Lesion length data (mm) were analysed using R software (version 3.6.3). Data were non-normally distributed (Shapiro–Wilk test, W = 0.6198, p < 0.001) and subsequently evaluated with a generalized linear mixed-effects model fitted to a gamma distribution (lme4 package, Bates et al. 2014). Treatment, host species, and their interaction were used as fixed effects and tree individual was used as a random effect in the full model. The best model was selected from this full model by evaluating all combinations of variables and selecting the combination that resulted in a model with the lowest AIC value. Significant main effects in the selected model were separated using pairwise testing (emmeans package; Lenth et al. 2023).
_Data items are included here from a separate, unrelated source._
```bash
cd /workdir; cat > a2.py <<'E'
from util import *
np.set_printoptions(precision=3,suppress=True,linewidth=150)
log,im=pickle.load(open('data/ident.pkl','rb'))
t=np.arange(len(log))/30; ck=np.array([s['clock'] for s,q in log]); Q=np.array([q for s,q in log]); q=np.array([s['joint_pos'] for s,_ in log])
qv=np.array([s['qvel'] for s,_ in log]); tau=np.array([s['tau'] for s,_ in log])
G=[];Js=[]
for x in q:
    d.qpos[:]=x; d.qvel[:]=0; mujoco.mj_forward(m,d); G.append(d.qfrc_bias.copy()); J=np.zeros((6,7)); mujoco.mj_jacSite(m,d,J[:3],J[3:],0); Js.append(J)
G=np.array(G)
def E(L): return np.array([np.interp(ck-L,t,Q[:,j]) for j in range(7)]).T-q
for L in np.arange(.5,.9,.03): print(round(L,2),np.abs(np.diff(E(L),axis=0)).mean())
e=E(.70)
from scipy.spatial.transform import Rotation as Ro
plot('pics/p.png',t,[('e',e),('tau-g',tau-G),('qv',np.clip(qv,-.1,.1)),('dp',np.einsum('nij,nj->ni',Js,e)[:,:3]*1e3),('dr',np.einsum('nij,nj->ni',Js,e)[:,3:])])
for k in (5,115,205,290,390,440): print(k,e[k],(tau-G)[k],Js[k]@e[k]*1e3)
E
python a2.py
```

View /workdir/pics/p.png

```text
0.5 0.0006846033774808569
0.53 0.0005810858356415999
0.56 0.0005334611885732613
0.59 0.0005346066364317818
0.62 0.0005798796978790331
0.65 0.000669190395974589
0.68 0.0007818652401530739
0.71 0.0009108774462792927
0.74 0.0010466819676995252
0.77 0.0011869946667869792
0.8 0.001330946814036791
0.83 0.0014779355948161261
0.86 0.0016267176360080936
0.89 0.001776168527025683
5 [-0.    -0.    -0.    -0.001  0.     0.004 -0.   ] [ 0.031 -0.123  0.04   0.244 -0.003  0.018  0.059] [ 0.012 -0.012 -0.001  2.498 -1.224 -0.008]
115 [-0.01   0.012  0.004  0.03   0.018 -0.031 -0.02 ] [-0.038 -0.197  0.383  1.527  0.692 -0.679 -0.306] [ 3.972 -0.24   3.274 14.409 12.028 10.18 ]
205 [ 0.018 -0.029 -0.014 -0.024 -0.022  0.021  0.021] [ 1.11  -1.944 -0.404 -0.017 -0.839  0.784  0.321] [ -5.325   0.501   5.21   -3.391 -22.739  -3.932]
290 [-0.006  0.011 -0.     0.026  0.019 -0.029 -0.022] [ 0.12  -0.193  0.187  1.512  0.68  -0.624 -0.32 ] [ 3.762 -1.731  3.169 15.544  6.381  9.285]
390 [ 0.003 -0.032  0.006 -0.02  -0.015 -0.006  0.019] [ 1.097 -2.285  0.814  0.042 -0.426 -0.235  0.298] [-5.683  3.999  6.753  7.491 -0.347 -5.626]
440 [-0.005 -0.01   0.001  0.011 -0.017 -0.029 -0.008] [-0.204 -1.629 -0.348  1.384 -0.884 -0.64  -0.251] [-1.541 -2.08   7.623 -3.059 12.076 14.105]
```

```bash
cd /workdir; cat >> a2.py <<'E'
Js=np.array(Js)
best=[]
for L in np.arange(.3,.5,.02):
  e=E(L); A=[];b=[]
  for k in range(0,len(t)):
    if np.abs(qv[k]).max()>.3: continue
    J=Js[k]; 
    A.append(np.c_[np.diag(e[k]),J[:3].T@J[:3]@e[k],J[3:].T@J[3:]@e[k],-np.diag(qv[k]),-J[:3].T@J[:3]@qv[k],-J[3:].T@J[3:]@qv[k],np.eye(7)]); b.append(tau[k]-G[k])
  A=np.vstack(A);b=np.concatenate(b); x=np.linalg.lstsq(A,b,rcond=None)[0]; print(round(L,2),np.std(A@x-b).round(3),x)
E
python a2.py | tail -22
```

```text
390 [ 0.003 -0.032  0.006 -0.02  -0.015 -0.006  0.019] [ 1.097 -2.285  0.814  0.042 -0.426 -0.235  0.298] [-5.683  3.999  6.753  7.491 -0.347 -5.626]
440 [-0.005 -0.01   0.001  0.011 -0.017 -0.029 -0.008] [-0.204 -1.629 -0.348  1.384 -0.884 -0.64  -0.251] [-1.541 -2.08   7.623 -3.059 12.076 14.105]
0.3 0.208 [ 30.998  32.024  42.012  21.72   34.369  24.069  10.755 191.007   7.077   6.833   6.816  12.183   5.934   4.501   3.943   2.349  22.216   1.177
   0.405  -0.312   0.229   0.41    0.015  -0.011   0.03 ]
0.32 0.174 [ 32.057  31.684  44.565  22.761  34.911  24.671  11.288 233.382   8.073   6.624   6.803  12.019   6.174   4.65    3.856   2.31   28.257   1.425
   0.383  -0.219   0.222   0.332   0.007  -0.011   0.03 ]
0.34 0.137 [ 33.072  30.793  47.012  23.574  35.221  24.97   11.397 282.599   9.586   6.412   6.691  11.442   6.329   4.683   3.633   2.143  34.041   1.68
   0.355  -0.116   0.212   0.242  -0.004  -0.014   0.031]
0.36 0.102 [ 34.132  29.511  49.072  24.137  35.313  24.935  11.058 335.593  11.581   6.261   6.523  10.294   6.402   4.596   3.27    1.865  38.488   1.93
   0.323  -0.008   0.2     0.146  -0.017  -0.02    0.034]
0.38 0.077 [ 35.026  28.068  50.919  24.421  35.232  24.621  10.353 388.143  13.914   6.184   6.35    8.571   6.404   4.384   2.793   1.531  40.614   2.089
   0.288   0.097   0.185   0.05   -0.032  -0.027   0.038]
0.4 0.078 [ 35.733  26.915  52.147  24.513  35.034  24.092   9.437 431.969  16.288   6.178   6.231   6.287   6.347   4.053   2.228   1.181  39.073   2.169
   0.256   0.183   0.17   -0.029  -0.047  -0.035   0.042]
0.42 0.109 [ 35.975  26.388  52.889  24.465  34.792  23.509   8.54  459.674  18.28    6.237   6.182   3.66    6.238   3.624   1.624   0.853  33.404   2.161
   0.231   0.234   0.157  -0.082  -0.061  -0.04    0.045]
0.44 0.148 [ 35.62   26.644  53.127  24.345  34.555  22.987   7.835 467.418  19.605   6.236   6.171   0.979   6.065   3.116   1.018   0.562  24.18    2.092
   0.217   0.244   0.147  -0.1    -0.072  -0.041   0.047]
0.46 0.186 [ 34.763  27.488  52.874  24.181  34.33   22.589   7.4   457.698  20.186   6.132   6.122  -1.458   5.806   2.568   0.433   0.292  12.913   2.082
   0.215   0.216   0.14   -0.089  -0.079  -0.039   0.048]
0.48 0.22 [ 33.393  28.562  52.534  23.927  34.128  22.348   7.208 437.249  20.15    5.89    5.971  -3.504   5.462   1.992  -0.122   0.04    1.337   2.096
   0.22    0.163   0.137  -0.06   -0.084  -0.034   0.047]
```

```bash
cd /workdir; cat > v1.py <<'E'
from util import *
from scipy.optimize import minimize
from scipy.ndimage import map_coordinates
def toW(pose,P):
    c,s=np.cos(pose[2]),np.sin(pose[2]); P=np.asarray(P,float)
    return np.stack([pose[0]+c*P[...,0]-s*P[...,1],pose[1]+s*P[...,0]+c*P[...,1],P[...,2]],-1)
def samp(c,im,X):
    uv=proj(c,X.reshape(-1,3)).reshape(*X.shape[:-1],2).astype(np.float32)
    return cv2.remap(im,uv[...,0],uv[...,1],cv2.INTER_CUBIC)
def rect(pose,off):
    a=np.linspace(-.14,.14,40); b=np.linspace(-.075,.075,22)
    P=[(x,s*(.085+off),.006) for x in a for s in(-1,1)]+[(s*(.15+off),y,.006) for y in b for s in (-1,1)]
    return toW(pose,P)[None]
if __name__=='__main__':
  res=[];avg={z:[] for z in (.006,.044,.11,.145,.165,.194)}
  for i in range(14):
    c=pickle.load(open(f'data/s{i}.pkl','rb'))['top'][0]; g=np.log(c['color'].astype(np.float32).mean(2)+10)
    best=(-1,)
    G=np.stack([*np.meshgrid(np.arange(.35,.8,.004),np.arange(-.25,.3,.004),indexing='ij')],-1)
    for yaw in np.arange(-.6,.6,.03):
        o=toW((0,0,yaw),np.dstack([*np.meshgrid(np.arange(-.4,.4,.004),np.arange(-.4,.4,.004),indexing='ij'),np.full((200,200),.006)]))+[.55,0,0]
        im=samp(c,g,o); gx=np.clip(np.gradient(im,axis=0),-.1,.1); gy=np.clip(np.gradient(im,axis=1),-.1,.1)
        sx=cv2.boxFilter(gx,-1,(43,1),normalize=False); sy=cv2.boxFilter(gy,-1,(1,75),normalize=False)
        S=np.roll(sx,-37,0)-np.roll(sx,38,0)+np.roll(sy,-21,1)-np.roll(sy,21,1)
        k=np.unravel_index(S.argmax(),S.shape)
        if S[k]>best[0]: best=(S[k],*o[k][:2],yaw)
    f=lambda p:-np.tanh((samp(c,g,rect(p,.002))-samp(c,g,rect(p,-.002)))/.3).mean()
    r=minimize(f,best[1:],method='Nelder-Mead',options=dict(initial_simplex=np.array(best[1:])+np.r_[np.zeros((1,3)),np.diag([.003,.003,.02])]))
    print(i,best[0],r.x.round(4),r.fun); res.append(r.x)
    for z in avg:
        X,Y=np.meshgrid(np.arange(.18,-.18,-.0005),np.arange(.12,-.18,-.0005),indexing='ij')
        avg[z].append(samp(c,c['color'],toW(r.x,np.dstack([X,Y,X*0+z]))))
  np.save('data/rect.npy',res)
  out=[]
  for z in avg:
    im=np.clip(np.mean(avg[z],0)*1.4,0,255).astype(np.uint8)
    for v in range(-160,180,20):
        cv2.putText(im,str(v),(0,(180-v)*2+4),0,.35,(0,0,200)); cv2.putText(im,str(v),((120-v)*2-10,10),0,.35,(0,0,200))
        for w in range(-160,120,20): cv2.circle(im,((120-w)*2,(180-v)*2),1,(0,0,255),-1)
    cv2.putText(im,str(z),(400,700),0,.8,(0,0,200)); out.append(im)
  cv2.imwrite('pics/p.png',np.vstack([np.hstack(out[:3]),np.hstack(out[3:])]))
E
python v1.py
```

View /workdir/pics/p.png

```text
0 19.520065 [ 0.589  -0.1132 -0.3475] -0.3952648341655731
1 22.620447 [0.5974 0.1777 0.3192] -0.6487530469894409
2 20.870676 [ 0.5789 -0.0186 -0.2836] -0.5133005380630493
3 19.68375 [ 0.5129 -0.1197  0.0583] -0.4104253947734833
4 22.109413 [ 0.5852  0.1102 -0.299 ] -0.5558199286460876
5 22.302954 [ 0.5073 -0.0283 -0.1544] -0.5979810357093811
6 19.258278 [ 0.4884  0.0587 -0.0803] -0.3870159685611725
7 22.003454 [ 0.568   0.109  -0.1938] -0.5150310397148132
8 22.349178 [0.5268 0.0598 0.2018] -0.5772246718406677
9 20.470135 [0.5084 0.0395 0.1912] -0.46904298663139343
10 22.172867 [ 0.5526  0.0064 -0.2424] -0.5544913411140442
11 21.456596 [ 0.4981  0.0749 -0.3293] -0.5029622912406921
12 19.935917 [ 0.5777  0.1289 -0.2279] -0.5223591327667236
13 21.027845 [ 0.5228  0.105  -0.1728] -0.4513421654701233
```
The best model contained treatment, host species, and their interaction as explanatory variables. This model had an AIC value of 164.7 and a deviance of 472.89 at 63 degrees of freedom. Pairwise testing revealed that lesion lengths after inoculation with F. euwallaceae on the cultivated olives were significantly longer than those on the wild olives and the controls but similar in length compared to each other (Fig. 2). Lesions caused by controls on both hosts were the same length and were also similar to those caused by inoculation of F. euwallaceae on wild olives (Fig. 2). Fusarium euwallaceae was consistently re-isolated from all inoculated wounds on the cultivated olives but not their controls. Fusarium euwallaceae was only rarely re-isolated from inoculated wounds on the wild olive (45.83% recovery after 4 weeks) but was never isolated from the controls.

Fig. 2
figure 2

Lesion lengths after four weeks of incubation of three isolates of Fusarium euwallaceae inoculated into cultivated and wild olive trees. Isolate1 = CMWIA6007; Isolate2 = CMWIA6008; and Isolate3 = FR0420. Centre lines show the medians; box limits indicate the 25th and 75th percentiles as determined by R software; whiskers extend 1.5 times the interquartile range from the 25th and 75th percentiles; and outliers are represented by dots. Different letters indicate significant differences in lesion lengths (p < 0.05) (n = 8). Figure created using BoxPlotR (Spitzer et al. 2014)

Full size image

This is the first report of F. euwallaceae as pathogenic to cultivated European olive trees. The fungus is not pathogenic to the closely related African olive, a native species that may occur in patches of indigenous vegetation adjacent to European olive orchards. While this result bodes well for species conservation, the potential threat to commercial production of olive oil and olives is highlighted.

PSHB beetles bore straight into xylem, and when F. euwallaceae establishes and grows, it occludes the affected vessels (Freeman et al. 2013). It is known that percentage loss in xylem conductivity (water transport) due to pests and pathogens is a more rapid contributor to stand-level mortality when compared with other pest and pathogen damage e.g., to phloem (Dietze and Matthes 2014). Hydraulically impaired trunks and branches could lead to yield losses or tree dieback; this is especially relevant given that the semi-arid and Mediterranean-type climates of regions where olives are planted in in South Africa are becoming increasingly drought prone (Naik and Abiodun 2020). There currently is no information about the interaction between F. euwallaceae pathogenicity and the actual levels of plant stress experienced by the olive trees. Moreover, PSHB may create tens to hundreds of entry holes in tree trunks, inviting co-infection by opportunistic fungi that are known to be pathogenic to European and African olives in South Africa (van Dyk et al. 2021). More research is warranted to understand the potential impacts of these infestations on commercial European olive orchards.